Ah, this is such a youthful mistake; we older folks know better.
posted by Mr.Encyclopedia at 6:32 AM on February 13, 2016 [2 favorites]


seems like his predictive text generation technique is the standard Markov technique(i. e. prediction of the next word based on the last few words) , with the difference that he picks the most fitting word according to his own taste instead of a random pick.

from the Elements of Style for Markov Generators?
posted by ennui.bz at 6:39 AM on February 13, 2016 [1 favorite]


Elements is still one of the required books at almost every university, and yet it remains fairly worthless in my experience with it over the years.
posted by Postroad at 6:47 AM on February 13, 2016


Turbian, Turban, Tuba!
posted by clavdivs at 7:04 AM on February 13, 2016


Metafilter: Predictive text millennial generation.
posted by xigxag at 7:18 AM on February 13, 2016


Can this be the place where someone explains the appeal of Strunk & White? (Without reference to Charlotte's Web?)

The recent Open Syllabus project reminded me that people still use this text, and I just don't get it. (I did kind of enjoy Eats Shoots and Leaves. But my first love is the Chicago Manual of Style and we're generally monogamous.)
posted by anotherpanacea at 7:33 AM on February 13, 2016



Style: Toward Clarity and Grace by Joseph Willams if by far the most useful book for teaching how to make sentences effective.
posted by Postroad at 8:34 AM on February 13, 2016 [1 favorite]


Can this be the place where someone explains the appeal of Strunk & White?

It's short, and mildly amusing in parts. Whether it's correct is secondary.

See also: 99% of the internet.
posted by DevilsAdvocate at 8:48 AM on February 13, 2016


Can this be the place where someone explains the appeal of Strunk & White?

Sure.

A lot of the concrete rules in Strunk & White are nonsense, and people who cling to them are idiot pedants. But the rules aren't the important part -- neither Strunk nor White follows them consistently.

Its real message is to be clear, direct, and brief in your prose. This may not be good advice for aspiring writers (though it's a message some need to hear), but it is great advice if you have any other job where you need to communicate through text.
posted by moss at 8:58 AM on February 13, 2016 [3 favorites]


The Possessive Jesus of Composition and Publication
Dibs on this username.
posted by ricochet biscuit at 9:00 AM on February 13, 2016 [2 favorites]


...also, this is amazing.

A comma is required if there is no comma.
posted by moss at 9:06 AM on February 13, 2016 [2 favorites]

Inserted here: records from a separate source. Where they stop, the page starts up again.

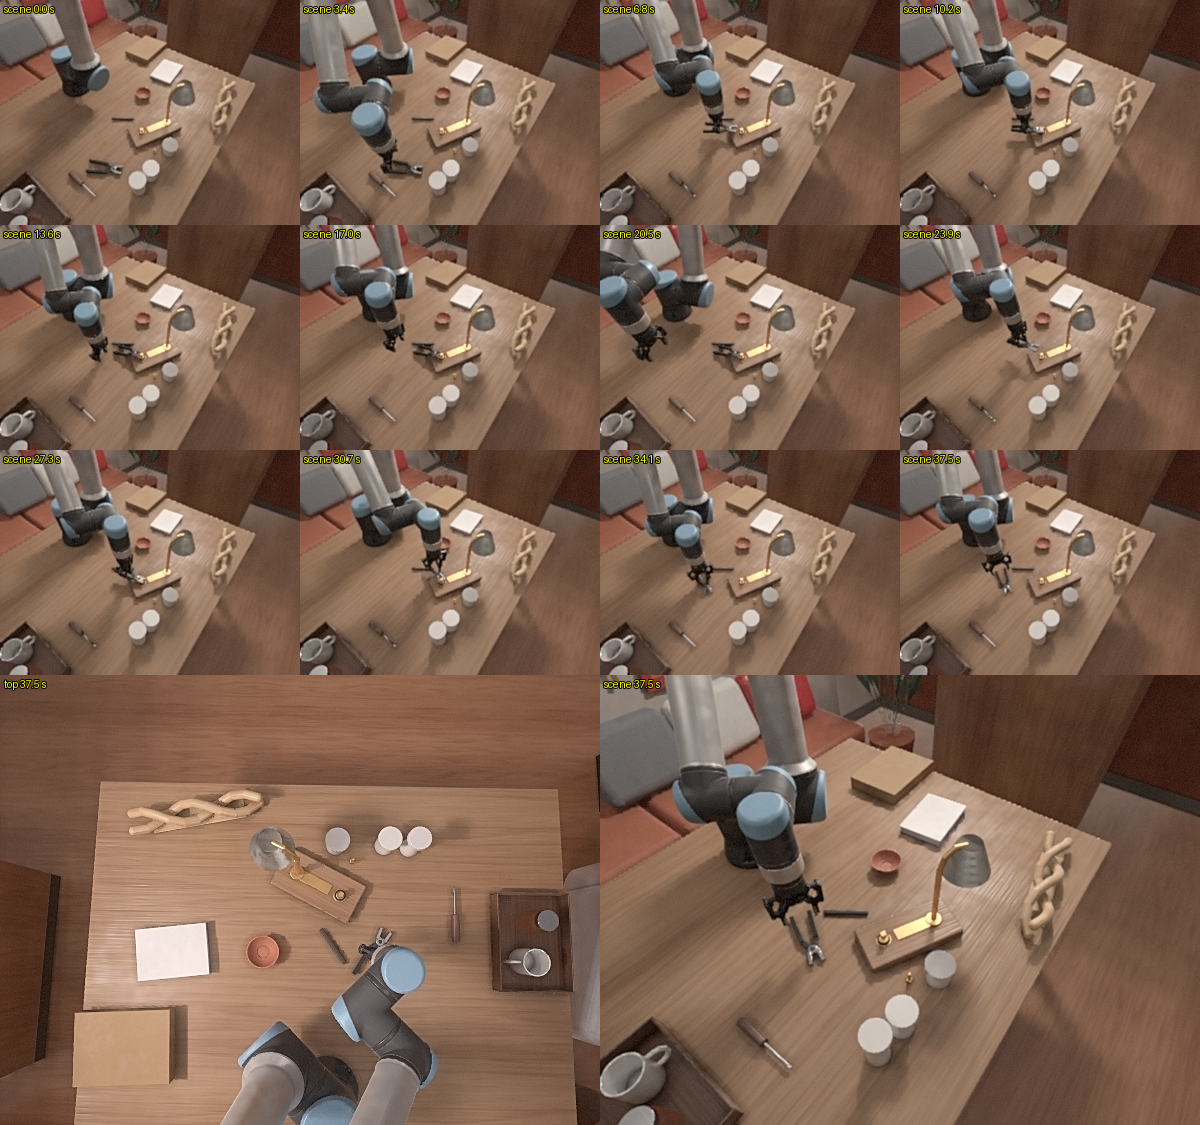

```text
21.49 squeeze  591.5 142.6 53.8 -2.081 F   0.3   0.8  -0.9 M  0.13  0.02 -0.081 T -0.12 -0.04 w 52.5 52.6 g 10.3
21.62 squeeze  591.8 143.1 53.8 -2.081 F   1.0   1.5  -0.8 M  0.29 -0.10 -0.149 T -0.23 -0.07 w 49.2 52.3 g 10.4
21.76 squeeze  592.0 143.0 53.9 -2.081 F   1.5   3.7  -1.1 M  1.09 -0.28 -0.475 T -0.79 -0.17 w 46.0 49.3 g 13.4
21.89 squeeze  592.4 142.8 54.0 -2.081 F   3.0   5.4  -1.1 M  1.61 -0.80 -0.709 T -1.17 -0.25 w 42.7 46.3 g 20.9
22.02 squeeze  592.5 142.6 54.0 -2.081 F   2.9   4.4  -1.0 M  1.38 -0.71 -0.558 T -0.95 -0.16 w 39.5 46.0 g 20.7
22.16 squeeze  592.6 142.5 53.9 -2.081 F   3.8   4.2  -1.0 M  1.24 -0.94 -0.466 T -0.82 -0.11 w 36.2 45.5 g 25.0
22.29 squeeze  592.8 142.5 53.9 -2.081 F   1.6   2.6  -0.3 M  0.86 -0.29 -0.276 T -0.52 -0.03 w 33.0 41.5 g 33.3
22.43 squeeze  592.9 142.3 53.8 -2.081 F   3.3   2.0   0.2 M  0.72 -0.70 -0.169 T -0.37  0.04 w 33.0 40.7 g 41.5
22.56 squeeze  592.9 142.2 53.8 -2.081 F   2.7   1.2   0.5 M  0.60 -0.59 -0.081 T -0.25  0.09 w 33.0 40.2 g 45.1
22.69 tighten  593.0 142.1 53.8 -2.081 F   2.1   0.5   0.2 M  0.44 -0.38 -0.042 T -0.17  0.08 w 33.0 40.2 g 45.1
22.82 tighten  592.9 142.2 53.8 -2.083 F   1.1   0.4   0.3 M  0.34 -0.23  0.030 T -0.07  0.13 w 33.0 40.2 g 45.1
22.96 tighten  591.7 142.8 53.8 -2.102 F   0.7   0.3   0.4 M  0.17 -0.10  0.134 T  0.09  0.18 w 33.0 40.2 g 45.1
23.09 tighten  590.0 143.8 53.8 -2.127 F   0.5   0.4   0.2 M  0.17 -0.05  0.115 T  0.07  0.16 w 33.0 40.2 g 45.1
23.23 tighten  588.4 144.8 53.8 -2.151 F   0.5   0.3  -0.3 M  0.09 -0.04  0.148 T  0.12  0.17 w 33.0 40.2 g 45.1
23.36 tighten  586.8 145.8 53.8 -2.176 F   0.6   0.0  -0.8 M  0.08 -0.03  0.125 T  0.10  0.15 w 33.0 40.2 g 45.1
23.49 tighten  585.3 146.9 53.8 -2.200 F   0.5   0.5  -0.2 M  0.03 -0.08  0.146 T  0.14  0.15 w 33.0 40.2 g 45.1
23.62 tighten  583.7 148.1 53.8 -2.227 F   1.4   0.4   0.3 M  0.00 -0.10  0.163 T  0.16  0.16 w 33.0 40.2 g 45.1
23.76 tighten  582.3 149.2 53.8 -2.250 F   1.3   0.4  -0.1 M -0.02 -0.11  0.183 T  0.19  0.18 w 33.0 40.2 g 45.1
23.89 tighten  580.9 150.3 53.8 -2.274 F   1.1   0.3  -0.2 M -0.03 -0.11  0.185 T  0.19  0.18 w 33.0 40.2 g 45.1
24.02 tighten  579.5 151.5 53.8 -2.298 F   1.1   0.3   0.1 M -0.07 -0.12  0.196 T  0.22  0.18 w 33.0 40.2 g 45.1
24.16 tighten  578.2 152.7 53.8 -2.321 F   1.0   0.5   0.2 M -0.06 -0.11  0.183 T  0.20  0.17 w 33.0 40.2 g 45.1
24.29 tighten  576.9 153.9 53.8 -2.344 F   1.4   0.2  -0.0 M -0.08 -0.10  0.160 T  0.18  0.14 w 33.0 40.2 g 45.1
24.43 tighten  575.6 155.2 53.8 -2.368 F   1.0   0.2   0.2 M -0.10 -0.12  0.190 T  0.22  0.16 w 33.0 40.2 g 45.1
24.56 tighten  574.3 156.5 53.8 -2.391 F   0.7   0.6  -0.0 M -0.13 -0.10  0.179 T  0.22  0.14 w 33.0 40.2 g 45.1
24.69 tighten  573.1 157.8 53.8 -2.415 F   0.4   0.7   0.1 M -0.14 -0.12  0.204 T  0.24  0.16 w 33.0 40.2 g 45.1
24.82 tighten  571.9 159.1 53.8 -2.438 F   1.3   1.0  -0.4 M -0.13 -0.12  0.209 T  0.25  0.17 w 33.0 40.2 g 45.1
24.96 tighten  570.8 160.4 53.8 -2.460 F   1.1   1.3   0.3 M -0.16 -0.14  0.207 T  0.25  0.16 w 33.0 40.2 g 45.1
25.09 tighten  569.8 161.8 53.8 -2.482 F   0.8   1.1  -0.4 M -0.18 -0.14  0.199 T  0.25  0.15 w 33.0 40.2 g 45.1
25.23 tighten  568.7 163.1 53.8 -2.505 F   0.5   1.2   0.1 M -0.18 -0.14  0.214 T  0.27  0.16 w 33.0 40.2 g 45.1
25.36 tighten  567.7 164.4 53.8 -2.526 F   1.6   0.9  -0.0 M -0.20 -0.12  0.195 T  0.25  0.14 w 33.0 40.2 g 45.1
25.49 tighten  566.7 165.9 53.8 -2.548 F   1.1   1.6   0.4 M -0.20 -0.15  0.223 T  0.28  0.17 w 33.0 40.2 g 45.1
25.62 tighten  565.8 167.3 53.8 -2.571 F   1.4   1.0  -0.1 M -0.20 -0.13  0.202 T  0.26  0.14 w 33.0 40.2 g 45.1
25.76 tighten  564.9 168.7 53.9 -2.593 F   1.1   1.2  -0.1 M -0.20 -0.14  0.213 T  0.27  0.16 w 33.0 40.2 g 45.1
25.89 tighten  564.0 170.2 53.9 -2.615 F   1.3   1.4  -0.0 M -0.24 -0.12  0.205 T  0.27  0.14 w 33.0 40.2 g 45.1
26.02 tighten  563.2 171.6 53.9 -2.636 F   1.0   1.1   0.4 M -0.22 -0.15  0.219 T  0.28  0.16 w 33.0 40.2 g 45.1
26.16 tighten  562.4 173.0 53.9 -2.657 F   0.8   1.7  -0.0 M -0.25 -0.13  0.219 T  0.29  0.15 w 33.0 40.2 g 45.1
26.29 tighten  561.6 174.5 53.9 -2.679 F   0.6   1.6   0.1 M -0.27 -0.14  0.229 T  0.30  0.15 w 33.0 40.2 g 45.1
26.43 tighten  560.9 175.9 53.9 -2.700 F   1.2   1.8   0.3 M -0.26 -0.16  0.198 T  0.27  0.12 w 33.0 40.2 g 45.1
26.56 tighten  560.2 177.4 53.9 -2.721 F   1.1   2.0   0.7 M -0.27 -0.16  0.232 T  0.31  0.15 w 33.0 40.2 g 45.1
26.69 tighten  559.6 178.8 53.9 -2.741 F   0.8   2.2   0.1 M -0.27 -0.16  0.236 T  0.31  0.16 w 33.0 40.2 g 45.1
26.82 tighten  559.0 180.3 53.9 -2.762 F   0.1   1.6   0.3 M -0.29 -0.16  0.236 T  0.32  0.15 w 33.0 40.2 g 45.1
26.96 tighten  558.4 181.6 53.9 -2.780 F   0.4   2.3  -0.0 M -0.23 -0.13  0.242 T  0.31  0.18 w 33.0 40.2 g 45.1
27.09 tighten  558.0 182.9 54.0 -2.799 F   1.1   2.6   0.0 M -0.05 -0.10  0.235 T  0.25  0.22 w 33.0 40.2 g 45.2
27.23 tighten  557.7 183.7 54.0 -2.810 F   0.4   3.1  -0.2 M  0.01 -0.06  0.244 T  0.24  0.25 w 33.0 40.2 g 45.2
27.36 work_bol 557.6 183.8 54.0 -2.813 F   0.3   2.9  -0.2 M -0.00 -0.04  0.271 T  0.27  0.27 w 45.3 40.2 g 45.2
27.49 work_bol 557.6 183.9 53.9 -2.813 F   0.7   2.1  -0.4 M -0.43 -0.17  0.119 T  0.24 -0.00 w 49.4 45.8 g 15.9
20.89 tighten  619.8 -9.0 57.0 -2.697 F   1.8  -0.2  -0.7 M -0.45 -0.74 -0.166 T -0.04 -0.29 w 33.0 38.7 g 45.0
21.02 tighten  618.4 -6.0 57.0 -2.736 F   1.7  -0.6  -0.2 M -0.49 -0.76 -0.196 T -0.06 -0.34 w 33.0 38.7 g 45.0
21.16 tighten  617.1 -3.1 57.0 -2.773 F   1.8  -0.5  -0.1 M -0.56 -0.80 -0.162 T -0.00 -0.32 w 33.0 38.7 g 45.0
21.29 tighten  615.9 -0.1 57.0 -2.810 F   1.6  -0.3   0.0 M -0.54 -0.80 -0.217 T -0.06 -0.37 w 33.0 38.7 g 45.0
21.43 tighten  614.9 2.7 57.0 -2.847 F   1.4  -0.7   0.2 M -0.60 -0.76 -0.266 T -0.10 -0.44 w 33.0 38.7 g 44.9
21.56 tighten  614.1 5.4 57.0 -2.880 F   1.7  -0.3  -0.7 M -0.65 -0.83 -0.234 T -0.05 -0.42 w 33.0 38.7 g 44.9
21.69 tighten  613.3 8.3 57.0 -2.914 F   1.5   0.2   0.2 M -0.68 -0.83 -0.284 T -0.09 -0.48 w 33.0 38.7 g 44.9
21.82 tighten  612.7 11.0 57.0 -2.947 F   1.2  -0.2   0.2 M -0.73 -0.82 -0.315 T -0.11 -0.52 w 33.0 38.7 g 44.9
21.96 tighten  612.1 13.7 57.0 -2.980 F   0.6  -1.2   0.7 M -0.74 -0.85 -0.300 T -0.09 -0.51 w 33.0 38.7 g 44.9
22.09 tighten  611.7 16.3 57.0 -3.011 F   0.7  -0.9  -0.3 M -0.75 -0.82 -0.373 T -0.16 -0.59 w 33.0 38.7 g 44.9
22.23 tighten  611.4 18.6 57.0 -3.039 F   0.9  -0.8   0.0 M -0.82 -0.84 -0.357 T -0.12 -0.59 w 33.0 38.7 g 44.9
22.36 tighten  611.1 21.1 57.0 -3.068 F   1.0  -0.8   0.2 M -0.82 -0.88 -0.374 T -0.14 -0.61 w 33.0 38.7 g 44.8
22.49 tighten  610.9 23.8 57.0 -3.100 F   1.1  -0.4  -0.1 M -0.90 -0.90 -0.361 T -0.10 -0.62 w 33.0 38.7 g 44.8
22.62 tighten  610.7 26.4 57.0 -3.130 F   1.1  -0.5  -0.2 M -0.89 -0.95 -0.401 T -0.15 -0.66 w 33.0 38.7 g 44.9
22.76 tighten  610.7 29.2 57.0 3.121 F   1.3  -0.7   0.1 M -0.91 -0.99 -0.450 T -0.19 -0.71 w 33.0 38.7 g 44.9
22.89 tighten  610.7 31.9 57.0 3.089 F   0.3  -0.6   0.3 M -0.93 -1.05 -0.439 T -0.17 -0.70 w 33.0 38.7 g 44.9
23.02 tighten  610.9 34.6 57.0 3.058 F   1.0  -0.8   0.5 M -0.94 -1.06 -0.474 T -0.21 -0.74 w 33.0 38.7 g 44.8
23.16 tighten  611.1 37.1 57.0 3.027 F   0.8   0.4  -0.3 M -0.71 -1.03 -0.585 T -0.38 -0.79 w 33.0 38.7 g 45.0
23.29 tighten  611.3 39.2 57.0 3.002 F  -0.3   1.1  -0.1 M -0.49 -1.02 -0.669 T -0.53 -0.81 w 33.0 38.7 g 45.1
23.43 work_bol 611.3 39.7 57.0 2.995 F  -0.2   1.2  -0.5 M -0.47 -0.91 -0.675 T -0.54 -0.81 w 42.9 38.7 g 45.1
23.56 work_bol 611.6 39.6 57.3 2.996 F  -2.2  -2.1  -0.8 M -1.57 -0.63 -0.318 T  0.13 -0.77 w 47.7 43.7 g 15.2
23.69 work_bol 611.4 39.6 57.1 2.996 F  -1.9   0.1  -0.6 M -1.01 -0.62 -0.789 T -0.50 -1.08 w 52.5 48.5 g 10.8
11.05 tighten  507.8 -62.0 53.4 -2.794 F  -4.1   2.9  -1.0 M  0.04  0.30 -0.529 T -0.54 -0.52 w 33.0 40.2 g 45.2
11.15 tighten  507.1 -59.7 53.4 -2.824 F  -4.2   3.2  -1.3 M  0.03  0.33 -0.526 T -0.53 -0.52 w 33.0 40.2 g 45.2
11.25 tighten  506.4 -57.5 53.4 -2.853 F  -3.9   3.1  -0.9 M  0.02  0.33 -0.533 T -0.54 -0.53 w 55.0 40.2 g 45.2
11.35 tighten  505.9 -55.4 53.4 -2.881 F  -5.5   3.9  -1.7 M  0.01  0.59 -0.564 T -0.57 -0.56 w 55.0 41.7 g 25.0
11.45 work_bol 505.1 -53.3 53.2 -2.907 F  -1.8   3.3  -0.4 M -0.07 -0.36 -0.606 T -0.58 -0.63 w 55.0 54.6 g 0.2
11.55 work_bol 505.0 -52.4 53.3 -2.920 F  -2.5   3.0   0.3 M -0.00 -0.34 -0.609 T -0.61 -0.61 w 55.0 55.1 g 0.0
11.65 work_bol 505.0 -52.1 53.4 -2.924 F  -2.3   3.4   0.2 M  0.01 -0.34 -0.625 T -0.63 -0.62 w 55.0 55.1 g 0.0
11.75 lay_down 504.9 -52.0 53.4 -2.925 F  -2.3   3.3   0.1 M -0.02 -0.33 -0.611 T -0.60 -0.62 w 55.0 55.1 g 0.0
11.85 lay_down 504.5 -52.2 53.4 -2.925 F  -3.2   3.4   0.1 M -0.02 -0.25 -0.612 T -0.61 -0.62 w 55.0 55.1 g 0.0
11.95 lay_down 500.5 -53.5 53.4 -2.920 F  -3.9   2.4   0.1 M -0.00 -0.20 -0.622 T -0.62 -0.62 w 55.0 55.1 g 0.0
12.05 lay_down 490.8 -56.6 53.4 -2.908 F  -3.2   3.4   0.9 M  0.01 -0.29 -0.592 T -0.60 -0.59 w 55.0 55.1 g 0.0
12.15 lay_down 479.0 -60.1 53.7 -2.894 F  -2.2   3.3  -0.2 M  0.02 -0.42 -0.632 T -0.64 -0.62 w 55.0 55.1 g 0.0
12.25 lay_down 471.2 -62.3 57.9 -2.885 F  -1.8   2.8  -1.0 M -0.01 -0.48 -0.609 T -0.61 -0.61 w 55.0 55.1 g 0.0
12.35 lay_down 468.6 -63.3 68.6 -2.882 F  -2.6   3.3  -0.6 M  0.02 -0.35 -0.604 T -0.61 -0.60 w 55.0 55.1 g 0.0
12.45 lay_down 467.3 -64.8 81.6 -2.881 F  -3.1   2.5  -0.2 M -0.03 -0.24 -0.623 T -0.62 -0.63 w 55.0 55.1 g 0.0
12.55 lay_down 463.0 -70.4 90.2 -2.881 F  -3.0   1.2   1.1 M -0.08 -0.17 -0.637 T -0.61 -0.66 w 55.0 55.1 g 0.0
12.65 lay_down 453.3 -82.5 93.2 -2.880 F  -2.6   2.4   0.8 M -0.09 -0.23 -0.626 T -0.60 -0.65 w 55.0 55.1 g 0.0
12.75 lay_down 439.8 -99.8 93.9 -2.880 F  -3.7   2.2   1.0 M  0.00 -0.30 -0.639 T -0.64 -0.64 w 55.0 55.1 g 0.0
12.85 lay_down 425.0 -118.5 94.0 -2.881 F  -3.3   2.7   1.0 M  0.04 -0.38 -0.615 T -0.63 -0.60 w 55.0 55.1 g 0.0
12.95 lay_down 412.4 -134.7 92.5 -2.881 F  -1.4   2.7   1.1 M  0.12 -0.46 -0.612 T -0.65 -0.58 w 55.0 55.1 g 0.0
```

Can this be the place where someone explains the appeal of Strunk & White?

Even if it's inconsistent, doesn't actually describe the grammatical rules of English, and won't help a good writer become a great one, I wouldn't be surprised if it can help really terrible writers become marginally less terrible.
posted by ROU_Xenophobe at 9:06 AM on February 13, 2016 [1 favorite]


A comma is required if there is no comma.

That doesn't mean you have to do it. Once you have an idea and write down what you want to say, you can hire someone else to add in all the commas and shit where they belong.
posted by ROU_Xenophobe at 9:09 AM on February 13, 2016


Deece BJ Pancake: "It seems like his predictive text generation technique is the standard Markov technique(i. e. prediction of the next word based on the last few words) , with the difference that he picks the most fitting word according to his own taste instead of a random pick."

What makes you say that? The first links I see point to the project, but I don't see a discussion or code explanation...?
posted by xtian at 9:47 AM on February 13, 2016


Elements is still one of the required books at almost every university

I know my anecdotal experience is only a drop in the proverbial bucket, but I've been at 8 institutes of higher learning as either a student or teacher, in English or related Humanities programs with lots of writing, and I've never even heard anyone mention Strunk & White. I've certainly never seen it on a syllabus, and I've seen a fair number of composition, advanced writing, and rhetoric syllabi.
posted by Saxon Kane at 10:01 AM on February 13, 2016 [2 favorites]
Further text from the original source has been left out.